Архив Шерлока Холмса. Сыскная полиция (сборник) Дойл Артур
— Добрый вечер, сэр, — обращаюсь я к старику. — Вот перчатки, о которых говорит ваш сын. Видите, вот здесь крестик и буквы «ТР» на подкладке.
— Вижу, — отвечает он, — и прекрасно знаю, чьи они. Я десятки таких же пар чистил. Они принадлежат мистеру Тринклу, это прекрасный драпировщик, живет на Чипсайд.
— Прошу прощения за любопытство, но вам их приносил сам мистер Тринкл? — уточняю я.
— Нет, — отвечает он. — Мистер Тринкл всегда отдает их мистеру Фиббсу, галантерейщику, у него лавка напротив, а тот уже приносит их мне.
— Что ж, спасибо, не хотите пивка выпить? — предлагаю я.
— С удовольствием! — соглашается он.
И мы втроем — я, старик и его сын — идем в пивную, там за кружкой еще немного болтаем и расстаемся, как настоящие друзья.
Было это в субботу вечером, а в понедельник с утра я первым делом отправился на Чипсайд к галантерейщику, в его лавочку напротив мастерской мистера Тринкла, прекрасного драпировщика.
— Мистер Фиббс на месте?
— Да, это я.

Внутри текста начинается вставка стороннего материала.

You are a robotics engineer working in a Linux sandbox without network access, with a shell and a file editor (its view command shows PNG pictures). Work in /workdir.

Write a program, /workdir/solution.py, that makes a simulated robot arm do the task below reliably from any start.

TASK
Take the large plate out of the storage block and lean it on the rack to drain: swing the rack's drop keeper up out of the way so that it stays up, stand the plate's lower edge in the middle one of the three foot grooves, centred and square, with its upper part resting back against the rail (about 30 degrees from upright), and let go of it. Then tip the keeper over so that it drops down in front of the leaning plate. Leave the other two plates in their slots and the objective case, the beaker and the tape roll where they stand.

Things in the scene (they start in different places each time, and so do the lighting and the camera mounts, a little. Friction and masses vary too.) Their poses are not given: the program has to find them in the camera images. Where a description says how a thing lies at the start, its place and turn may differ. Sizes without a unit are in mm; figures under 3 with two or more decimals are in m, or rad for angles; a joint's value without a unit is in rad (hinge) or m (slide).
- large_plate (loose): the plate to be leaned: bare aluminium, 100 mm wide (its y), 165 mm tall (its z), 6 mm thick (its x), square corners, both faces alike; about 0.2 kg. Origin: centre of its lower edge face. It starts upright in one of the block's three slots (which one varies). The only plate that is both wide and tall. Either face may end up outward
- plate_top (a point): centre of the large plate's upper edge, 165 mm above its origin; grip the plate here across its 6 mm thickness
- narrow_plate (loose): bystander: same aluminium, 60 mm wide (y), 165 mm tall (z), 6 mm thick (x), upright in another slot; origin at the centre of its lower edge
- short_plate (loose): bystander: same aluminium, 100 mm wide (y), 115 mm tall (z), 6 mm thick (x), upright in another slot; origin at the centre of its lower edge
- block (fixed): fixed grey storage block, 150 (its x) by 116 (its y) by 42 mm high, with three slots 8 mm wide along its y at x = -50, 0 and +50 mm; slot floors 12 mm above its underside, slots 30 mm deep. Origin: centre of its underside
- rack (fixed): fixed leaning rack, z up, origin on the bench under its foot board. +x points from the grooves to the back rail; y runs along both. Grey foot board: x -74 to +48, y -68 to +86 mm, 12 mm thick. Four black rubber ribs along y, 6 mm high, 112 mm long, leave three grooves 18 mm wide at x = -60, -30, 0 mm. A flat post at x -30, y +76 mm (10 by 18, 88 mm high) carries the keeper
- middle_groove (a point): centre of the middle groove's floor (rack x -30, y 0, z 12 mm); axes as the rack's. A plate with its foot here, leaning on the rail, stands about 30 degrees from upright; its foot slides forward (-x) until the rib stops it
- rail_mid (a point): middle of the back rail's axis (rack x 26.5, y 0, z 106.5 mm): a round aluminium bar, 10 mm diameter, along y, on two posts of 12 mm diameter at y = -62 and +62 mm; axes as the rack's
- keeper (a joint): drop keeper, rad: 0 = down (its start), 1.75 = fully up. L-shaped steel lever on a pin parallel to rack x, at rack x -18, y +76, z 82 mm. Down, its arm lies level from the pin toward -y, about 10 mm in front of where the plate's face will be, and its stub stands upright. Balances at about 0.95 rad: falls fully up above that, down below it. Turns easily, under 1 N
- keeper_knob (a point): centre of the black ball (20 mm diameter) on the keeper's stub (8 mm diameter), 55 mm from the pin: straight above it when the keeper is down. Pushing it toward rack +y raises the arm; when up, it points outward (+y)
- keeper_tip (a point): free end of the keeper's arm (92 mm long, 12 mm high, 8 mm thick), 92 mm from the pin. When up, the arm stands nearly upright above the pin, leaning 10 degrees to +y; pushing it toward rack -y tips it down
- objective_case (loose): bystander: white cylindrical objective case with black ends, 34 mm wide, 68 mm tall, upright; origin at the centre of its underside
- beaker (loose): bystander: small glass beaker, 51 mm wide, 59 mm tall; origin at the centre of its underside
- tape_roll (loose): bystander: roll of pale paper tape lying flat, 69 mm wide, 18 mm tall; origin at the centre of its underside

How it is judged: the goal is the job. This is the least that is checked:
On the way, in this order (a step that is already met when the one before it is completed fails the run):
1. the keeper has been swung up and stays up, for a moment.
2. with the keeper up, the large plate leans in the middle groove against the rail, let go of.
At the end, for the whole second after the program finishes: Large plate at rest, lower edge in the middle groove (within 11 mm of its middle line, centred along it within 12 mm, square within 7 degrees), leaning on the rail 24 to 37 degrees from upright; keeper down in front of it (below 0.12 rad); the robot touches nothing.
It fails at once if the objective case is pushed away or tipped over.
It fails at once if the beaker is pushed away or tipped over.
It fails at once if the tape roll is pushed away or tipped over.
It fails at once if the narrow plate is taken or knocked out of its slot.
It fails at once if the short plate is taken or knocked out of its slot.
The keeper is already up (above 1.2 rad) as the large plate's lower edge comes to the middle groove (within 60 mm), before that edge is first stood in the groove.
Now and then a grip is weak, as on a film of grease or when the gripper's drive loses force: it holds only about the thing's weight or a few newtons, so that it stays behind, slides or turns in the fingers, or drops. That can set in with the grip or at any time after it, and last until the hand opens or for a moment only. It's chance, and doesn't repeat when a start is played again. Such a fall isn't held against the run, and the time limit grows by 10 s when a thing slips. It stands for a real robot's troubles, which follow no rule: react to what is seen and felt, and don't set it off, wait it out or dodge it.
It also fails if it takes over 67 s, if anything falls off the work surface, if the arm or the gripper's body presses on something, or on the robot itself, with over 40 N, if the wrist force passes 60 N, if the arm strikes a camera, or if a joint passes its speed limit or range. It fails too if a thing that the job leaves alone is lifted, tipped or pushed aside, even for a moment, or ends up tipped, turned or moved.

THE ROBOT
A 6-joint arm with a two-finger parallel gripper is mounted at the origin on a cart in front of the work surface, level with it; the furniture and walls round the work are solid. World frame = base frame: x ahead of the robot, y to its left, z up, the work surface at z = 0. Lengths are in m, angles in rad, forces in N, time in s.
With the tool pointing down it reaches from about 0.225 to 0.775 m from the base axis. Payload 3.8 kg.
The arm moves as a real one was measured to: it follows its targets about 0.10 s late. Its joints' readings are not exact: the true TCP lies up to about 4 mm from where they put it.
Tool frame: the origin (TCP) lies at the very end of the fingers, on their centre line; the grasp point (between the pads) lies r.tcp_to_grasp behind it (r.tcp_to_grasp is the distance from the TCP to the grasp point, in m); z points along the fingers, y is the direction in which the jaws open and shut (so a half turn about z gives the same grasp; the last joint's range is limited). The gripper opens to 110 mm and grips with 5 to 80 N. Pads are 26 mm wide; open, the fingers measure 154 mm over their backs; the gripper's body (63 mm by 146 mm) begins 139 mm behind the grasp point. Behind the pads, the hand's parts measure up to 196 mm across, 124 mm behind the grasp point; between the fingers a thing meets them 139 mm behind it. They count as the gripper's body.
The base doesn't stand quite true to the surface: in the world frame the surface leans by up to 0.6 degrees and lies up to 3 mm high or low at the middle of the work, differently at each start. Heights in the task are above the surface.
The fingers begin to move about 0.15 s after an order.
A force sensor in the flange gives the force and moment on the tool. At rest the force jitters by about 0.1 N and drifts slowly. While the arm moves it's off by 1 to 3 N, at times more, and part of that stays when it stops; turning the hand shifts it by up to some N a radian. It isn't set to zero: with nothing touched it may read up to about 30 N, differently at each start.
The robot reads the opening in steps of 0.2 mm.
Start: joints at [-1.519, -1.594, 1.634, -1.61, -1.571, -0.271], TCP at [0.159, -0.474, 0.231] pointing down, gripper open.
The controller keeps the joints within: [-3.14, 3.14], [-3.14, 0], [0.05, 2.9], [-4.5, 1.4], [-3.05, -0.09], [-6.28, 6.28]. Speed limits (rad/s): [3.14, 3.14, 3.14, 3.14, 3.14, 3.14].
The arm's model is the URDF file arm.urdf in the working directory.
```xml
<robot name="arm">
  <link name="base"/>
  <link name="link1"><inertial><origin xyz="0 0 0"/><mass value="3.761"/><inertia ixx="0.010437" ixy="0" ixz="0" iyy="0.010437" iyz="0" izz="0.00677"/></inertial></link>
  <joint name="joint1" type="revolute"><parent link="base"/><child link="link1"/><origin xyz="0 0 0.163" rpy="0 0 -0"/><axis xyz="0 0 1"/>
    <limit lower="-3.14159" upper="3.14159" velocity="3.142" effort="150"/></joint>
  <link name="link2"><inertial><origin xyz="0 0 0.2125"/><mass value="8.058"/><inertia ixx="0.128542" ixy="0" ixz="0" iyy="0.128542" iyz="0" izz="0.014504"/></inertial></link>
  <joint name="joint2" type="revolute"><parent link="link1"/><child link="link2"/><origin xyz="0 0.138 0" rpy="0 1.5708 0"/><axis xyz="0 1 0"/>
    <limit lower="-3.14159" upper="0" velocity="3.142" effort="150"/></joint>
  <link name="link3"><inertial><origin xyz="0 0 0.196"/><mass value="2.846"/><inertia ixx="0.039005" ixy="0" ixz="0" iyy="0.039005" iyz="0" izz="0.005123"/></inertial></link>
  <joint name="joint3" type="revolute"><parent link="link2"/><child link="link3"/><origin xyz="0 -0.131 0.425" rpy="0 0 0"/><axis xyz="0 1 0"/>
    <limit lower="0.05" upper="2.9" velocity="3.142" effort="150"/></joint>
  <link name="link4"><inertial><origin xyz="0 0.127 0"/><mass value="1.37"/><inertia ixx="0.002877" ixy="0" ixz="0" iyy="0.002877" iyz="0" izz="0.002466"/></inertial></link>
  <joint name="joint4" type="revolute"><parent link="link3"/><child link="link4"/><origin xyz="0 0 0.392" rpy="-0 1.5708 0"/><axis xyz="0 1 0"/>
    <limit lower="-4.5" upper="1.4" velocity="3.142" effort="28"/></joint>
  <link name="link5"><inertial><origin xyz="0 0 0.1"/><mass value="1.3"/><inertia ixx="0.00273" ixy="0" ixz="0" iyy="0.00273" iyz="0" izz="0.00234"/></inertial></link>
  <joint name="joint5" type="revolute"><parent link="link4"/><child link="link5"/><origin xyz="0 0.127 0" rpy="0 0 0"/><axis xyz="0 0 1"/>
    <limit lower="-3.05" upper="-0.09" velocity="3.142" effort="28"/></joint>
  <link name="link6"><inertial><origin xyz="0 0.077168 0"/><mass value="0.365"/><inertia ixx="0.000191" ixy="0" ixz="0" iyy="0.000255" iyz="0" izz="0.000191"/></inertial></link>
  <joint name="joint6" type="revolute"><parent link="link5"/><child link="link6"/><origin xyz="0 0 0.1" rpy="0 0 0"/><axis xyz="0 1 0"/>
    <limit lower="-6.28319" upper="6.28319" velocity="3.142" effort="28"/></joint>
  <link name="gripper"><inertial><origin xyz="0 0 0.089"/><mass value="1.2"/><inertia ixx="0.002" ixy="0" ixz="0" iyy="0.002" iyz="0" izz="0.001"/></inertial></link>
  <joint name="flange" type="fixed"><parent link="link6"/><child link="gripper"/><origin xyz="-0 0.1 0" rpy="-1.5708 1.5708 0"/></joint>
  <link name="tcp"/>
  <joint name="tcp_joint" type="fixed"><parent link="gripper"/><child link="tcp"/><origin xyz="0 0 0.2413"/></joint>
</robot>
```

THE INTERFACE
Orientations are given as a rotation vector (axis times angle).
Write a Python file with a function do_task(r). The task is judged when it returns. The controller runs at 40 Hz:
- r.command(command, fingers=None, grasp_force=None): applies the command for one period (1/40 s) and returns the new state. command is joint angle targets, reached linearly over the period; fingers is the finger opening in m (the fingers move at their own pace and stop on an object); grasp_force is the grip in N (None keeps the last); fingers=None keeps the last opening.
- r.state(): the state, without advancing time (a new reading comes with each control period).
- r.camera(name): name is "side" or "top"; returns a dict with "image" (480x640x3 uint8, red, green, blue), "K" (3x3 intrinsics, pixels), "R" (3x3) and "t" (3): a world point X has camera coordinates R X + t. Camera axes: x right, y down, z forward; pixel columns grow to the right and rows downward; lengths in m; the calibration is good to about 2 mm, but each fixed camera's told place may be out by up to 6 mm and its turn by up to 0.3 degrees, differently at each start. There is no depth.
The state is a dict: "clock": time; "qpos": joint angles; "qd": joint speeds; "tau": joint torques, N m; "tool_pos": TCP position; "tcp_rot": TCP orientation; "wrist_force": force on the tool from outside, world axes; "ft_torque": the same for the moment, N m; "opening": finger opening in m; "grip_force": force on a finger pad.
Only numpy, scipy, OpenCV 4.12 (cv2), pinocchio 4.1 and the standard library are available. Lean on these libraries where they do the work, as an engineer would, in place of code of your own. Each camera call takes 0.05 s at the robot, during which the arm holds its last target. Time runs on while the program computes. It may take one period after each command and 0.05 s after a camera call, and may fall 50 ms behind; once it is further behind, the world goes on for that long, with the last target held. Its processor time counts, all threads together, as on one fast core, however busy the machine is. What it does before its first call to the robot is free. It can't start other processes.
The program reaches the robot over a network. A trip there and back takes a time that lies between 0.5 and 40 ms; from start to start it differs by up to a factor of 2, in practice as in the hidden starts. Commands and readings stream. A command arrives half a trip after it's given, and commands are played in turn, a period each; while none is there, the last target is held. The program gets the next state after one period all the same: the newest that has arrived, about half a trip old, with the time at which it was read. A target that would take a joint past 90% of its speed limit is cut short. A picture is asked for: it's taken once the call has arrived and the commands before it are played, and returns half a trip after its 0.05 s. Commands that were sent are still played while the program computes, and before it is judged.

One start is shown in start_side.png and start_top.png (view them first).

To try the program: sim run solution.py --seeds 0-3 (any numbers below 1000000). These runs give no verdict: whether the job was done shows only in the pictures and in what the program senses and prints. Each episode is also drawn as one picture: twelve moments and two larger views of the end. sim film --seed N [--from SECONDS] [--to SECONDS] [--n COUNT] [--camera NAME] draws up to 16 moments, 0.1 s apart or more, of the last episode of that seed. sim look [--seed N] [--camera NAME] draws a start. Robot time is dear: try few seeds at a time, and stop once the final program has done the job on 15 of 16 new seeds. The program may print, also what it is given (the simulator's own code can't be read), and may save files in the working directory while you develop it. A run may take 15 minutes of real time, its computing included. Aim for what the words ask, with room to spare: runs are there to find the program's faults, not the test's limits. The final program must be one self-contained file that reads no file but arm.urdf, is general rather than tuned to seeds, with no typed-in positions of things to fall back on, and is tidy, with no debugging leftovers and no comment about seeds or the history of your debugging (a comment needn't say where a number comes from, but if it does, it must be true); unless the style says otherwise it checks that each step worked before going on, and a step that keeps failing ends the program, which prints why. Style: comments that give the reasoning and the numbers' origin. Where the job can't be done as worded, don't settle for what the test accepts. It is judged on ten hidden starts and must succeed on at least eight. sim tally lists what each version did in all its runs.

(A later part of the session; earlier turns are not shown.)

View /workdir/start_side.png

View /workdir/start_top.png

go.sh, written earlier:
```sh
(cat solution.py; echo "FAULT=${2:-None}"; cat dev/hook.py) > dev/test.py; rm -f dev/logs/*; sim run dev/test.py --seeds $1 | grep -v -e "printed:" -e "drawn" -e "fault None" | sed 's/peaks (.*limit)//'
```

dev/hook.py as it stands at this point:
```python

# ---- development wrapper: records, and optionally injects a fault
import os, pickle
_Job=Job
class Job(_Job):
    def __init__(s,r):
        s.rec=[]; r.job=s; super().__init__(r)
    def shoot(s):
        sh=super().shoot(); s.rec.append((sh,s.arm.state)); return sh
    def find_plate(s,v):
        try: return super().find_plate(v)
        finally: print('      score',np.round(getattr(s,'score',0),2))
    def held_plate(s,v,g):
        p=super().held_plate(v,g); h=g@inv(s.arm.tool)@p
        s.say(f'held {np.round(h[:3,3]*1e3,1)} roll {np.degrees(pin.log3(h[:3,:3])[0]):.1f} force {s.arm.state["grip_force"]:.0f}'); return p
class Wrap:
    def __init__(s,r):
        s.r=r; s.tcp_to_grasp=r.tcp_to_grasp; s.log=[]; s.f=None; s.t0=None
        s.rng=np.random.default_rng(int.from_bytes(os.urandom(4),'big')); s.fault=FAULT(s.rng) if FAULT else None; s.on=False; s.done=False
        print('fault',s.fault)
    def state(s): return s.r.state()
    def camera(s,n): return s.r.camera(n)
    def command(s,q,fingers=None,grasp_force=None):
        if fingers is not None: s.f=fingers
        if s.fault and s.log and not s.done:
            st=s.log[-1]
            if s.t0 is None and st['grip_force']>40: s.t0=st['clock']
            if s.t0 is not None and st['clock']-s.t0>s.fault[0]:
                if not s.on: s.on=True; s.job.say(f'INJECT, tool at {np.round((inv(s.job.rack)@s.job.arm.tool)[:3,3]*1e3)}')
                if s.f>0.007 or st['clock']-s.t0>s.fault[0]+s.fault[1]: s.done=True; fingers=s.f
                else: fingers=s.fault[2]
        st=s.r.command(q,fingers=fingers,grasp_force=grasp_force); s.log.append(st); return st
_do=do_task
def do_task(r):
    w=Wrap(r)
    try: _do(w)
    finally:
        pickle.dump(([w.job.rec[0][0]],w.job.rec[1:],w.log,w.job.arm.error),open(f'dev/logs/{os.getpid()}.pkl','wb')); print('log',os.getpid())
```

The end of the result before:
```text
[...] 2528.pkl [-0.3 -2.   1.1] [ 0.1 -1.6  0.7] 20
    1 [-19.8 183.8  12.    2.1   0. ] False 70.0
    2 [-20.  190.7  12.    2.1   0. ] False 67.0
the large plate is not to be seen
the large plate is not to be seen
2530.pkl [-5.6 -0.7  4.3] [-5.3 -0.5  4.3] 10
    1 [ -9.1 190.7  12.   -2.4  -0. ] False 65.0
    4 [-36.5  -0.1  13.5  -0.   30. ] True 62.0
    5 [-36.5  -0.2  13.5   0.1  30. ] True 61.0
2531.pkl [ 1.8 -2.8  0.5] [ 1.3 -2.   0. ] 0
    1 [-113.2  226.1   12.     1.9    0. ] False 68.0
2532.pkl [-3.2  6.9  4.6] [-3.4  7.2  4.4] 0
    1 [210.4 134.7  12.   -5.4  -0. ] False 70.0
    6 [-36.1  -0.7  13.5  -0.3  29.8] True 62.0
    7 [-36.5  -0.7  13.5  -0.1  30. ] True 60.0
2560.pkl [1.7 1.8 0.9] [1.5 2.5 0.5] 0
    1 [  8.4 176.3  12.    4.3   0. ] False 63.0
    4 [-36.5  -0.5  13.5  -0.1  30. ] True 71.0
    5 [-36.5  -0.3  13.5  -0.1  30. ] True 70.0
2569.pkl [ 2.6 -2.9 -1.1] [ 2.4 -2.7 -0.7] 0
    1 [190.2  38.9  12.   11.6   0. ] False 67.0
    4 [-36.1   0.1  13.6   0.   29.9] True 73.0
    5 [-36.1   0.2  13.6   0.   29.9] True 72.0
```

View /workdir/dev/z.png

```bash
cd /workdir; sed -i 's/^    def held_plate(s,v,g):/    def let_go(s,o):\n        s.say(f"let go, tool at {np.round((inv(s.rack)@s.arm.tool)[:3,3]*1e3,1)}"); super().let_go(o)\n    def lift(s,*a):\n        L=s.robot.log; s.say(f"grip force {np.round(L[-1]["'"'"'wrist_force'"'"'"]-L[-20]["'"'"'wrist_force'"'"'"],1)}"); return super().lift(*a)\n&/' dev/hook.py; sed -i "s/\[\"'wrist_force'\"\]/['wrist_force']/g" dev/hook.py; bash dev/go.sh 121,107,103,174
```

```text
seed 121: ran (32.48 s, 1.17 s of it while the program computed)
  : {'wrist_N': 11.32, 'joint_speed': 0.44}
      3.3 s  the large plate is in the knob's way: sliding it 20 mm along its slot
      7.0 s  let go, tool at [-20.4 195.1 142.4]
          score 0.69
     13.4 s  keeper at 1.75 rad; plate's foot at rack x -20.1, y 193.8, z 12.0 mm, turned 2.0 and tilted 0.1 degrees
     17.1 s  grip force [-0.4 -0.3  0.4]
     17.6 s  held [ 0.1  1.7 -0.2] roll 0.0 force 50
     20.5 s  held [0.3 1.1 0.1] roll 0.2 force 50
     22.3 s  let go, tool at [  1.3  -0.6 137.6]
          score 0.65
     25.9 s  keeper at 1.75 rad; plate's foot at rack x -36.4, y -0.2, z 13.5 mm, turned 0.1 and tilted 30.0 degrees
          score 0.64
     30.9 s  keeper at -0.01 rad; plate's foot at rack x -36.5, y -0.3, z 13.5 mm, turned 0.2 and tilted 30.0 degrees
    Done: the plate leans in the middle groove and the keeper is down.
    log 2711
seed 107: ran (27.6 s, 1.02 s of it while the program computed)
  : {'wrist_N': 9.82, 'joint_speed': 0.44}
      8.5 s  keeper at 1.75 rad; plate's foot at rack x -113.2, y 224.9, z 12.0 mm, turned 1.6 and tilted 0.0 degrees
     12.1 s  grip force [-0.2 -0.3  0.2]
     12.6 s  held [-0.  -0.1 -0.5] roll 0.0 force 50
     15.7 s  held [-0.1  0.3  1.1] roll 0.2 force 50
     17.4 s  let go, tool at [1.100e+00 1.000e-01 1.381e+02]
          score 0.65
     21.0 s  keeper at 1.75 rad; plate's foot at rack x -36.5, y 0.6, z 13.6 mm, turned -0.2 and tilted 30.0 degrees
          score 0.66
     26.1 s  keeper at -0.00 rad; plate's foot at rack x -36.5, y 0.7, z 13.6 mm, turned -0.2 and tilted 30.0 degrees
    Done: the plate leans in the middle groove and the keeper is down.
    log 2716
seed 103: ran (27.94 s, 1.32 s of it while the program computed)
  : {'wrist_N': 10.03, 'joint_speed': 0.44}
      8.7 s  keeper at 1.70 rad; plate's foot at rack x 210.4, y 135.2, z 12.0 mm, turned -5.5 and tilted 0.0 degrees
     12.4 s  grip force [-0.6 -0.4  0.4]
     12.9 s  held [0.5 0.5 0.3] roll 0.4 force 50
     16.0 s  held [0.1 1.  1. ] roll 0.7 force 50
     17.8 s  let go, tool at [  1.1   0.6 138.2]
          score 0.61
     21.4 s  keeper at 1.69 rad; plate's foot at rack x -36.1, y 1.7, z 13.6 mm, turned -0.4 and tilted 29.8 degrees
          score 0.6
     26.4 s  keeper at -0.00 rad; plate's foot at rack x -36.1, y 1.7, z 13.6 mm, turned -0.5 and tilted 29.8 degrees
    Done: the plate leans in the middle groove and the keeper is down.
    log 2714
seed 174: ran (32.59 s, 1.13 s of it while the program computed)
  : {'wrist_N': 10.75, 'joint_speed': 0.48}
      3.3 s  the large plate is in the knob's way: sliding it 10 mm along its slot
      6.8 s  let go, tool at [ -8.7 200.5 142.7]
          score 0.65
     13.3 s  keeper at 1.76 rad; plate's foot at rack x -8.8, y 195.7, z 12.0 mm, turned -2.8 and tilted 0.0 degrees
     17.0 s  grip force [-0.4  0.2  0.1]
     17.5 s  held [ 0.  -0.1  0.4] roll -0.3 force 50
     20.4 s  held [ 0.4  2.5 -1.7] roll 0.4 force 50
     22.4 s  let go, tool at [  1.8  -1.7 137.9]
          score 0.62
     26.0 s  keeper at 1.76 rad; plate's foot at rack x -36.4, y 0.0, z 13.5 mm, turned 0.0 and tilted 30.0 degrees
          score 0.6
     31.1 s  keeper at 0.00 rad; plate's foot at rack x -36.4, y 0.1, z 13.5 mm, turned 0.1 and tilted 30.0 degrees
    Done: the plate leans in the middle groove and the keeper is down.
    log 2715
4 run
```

Чем могу?
— Так это вы послали в чистку эту пару перчаток?
— Ну да, по просьбе молодого мистера Тринкла, вон его мастерская, через дорогу. Да вон он и сам, посмотрите, его в окно видно!
— Это он? В зеленом сюртуке?
— Он самый.
— Прекрасно, мистер Фиббс. Я понимаю, это неприятно, но дело в том, что я — инспектор Уилд из сыскной полиции, и я нашел вот эту самую пару перчаток под подушкой в спальне молодой женщины, убитой недавно на Ватерлоо-роуд!
— Вот те раз! — удивляется он. — А ведь такой достойный молодой человек! Его отец не вынесет, если узнает об этом. — Очень жаль, — говорю, — но мне придется его задержать.
— Вот те раз! — снова повторяет мистер Фиббс. — И что, ничего нельзя поделать?
— Ничего, — подтверждаю я.
— Вы хотя бы позволите мне пригласить его сюда, — просит он, — чтобы отец его ничего не увидел?
— Не возражаю, — говорю я, — только, извините, мистер Фиббс, но я не могу допустить общения между вами. Если вы попытаетесь с ним заговорить, я буду вынужден тут же вмешаться. Может быть, вы как-то выманите его сюда?
Мистер Фиббс подошел к двери и помахал. Тут же через дорогу в нашу сторону направился элегантный подвижный юноша.
— Доброе утро, сэр, — здороваюсь я, и он мне:
— Доброе утро.
— Позвольте узнать, сэр, — спрашиваю, — вы не знакомы с особой по фамилии Гримвуд?
— Гримвуд, Гримвуд… Нет, — говорит, — не знаком.
— Вы знаете улицу Ватерлоо-роуд?
— Конечно, знаю!
— Может быть, вы слышали, что там была убита молодая женщина?
— Ну да, читал в газете. Мне ее было так жаль.
— Вот эту пару перчаток, которые принадлежат вам, я нашел у нее под подушкой на следующее утро после убийства!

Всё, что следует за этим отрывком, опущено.